Instagram expands its student program
Instagram is expanding its student ambassador program to generate more college sports content for the social media platform.
Students from 30 of the top college basketball schools were picked to create content for their teams’ Instagram accounts through the regular season. From those 30, a student from the University of Kentucky was selected to go to the Final Four in Phoenix, where she will take over the Instagram account and provide content for its 217 million followers.
|Natalie Hesse will create content in Phoenix.
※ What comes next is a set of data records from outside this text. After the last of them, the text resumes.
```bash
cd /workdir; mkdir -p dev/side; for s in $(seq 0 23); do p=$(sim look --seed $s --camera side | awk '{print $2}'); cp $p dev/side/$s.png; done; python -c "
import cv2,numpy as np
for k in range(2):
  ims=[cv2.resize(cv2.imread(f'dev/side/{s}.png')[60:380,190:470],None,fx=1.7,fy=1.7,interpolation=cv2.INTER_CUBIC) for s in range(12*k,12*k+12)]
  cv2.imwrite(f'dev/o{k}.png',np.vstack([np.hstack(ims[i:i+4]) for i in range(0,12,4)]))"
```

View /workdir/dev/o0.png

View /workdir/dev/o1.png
“This initiative opens the door for them to participate in a new wave of sports media production while at school,” said Will Yoder, who works on sports partnerships for Instagram. “Whereas students have previously been able to get involved through the student newspaper, TV or radio station, products like Instagram Stories introduce a new, authentic platform through which to tell stories around college sports in a way that feels native and intuitive to a younger generation.”
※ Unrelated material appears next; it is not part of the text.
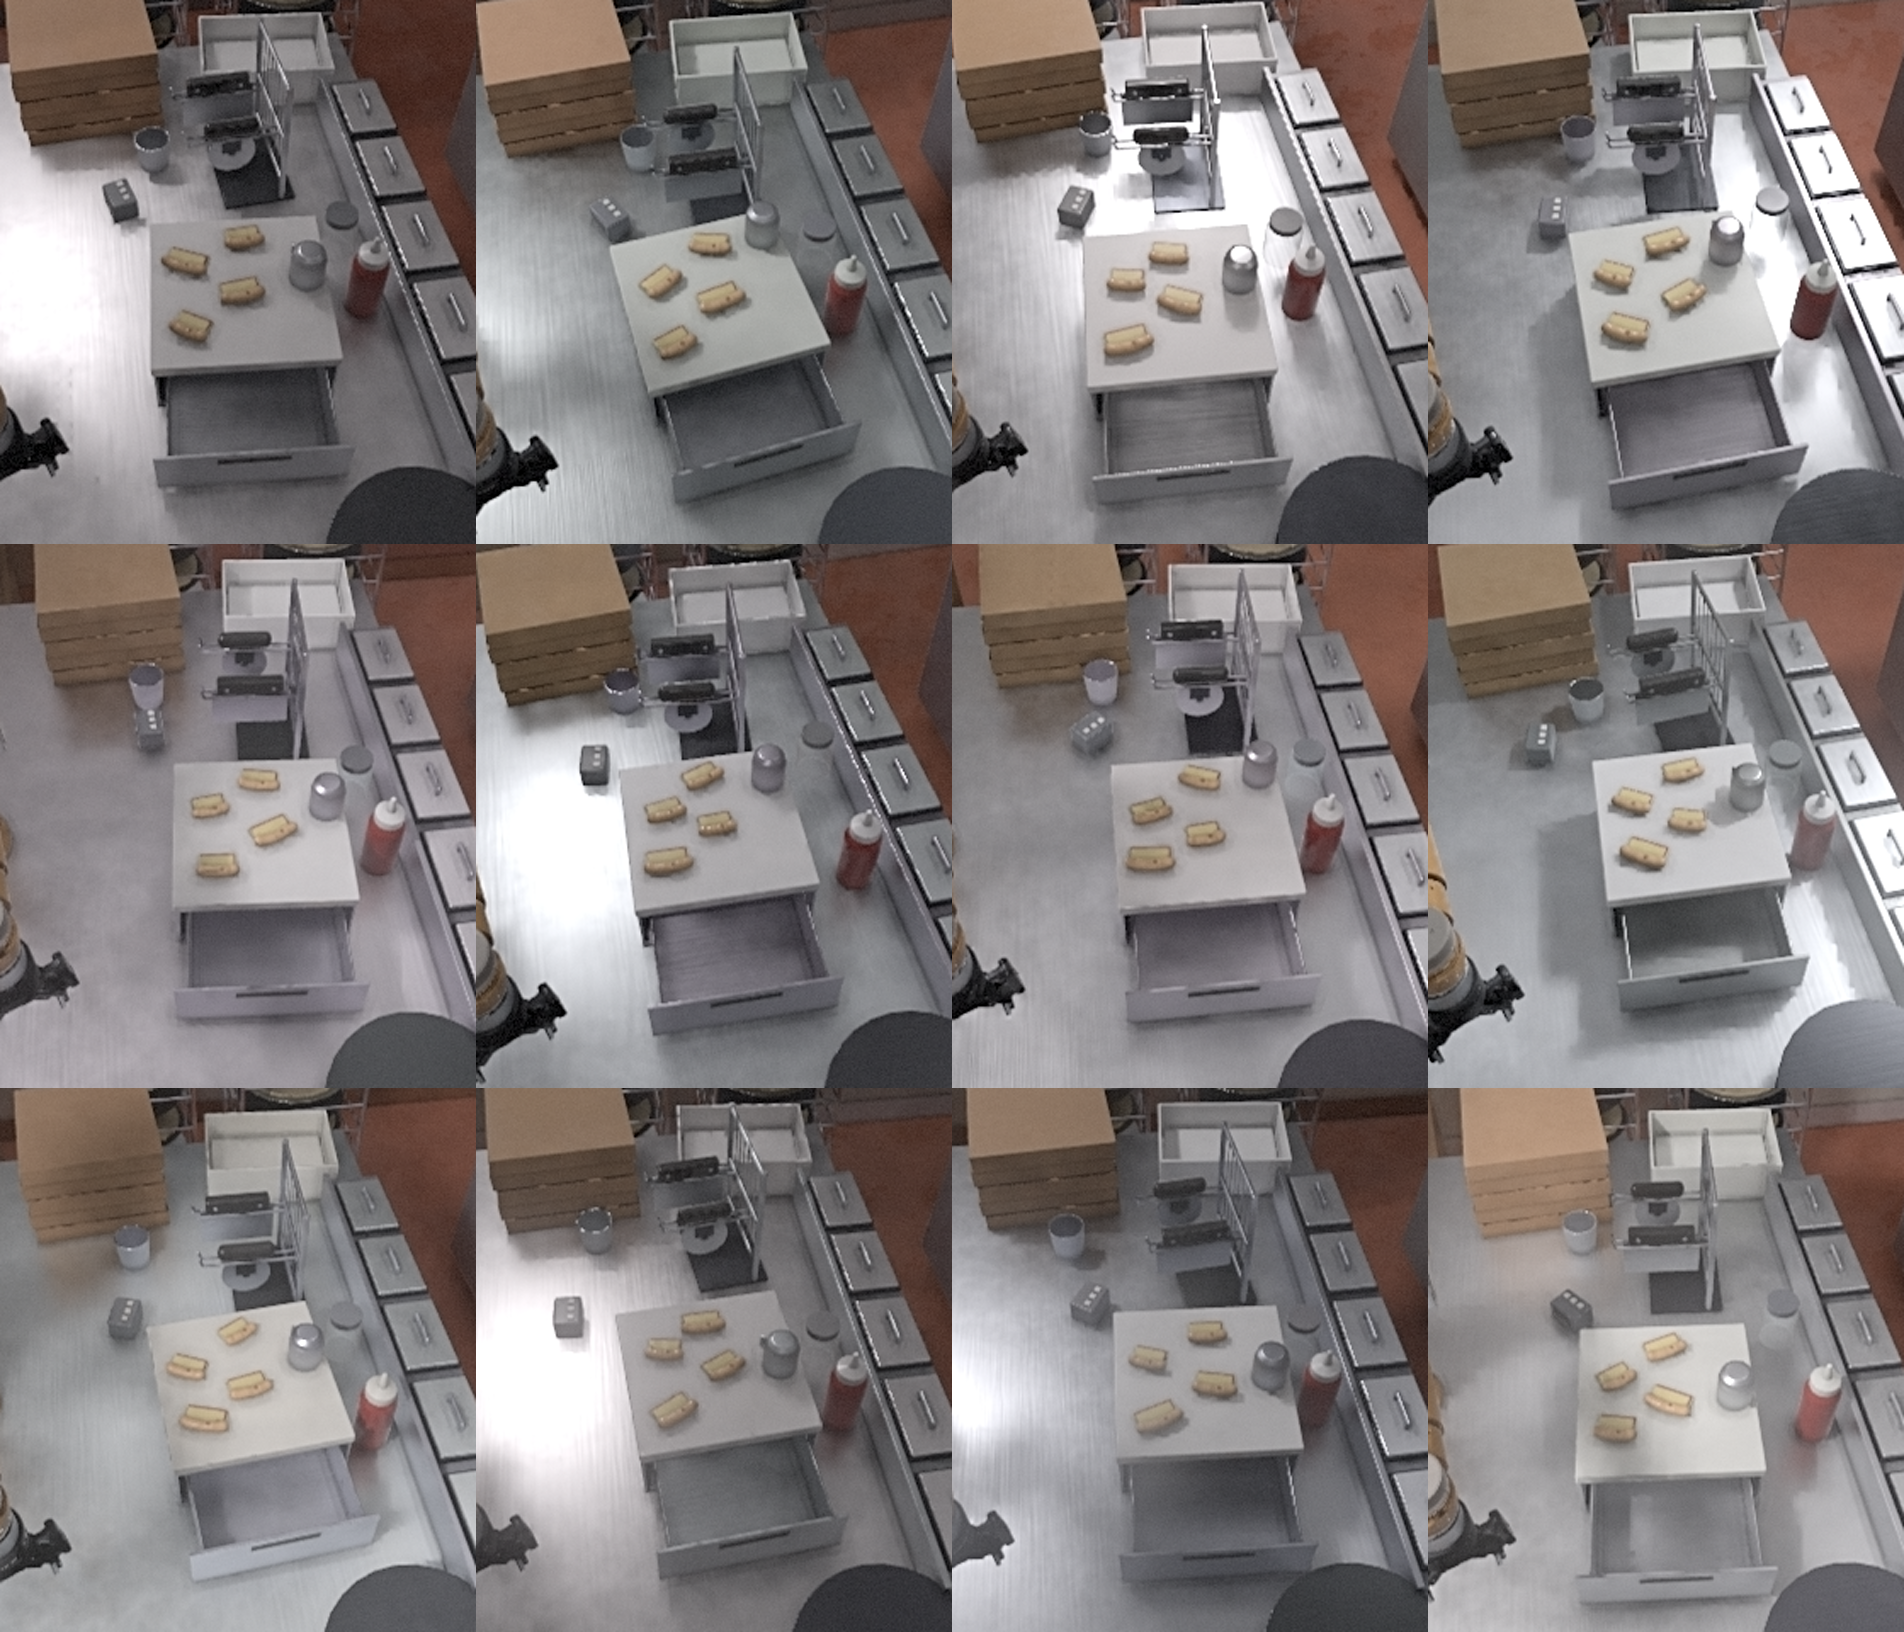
Instagram ran a similar program for the College Football Playoff championship game in Tampa, where a Clemson digital media student, Paul Trimmier, was selected to take over the Instagram account.
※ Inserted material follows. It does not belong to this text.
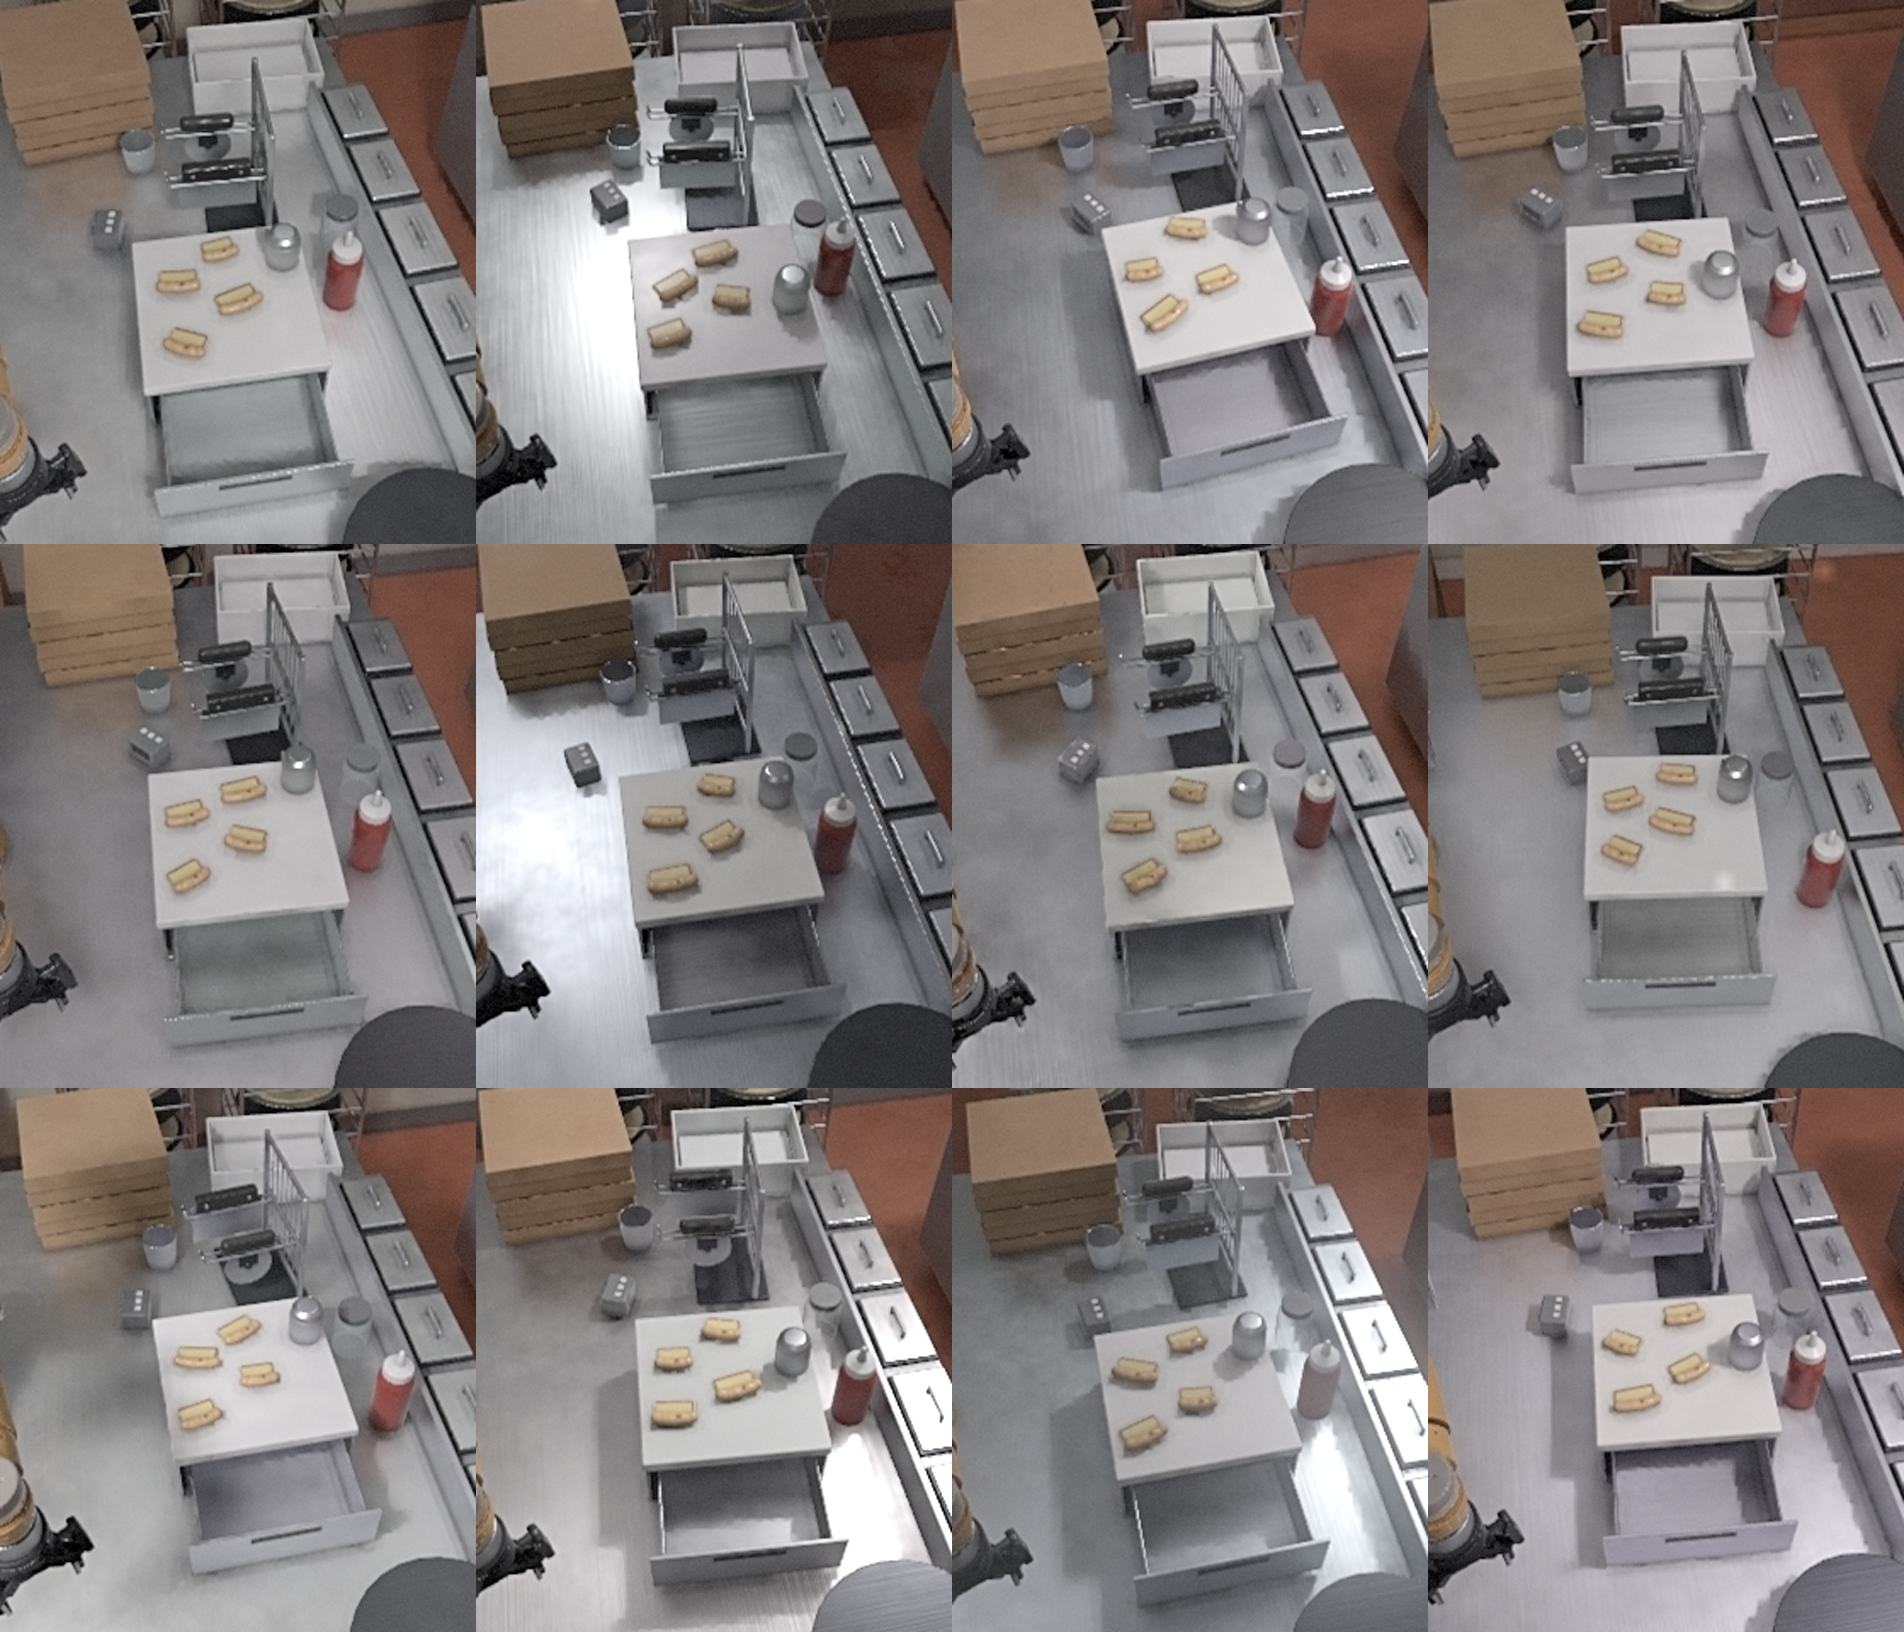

Hesse, a junior from Pittsburgh, sheepishly admits that she had Duke winning her bracket, “so I’m not doing too well,” but she promises to do a better job of reporting from Phoenix than she did picking a winner. Her goal on Instagram at the Final Four will be the same as it was at Kentucky games during the season.
“I just wanted to show everyone who’s watching my story what it’s like to be there, and I wanted to create content that made them want to be there as well,” Hesse said.
West Virginia was one of the 30 schools that participated in the student ambassador program, and found that students are often best suited to create content for the platform because Instagram’s youthful audience is largely made up of students. Teens are heavily engaged with sports on Instagram — 30 percent of the top 100 accounts followed by teens are sports-related.
“It’s a unique way to let students get involved because they know better than anyone the type of content best suited for that platform,” said Grant Dovey, the digital media manager at West Virginia.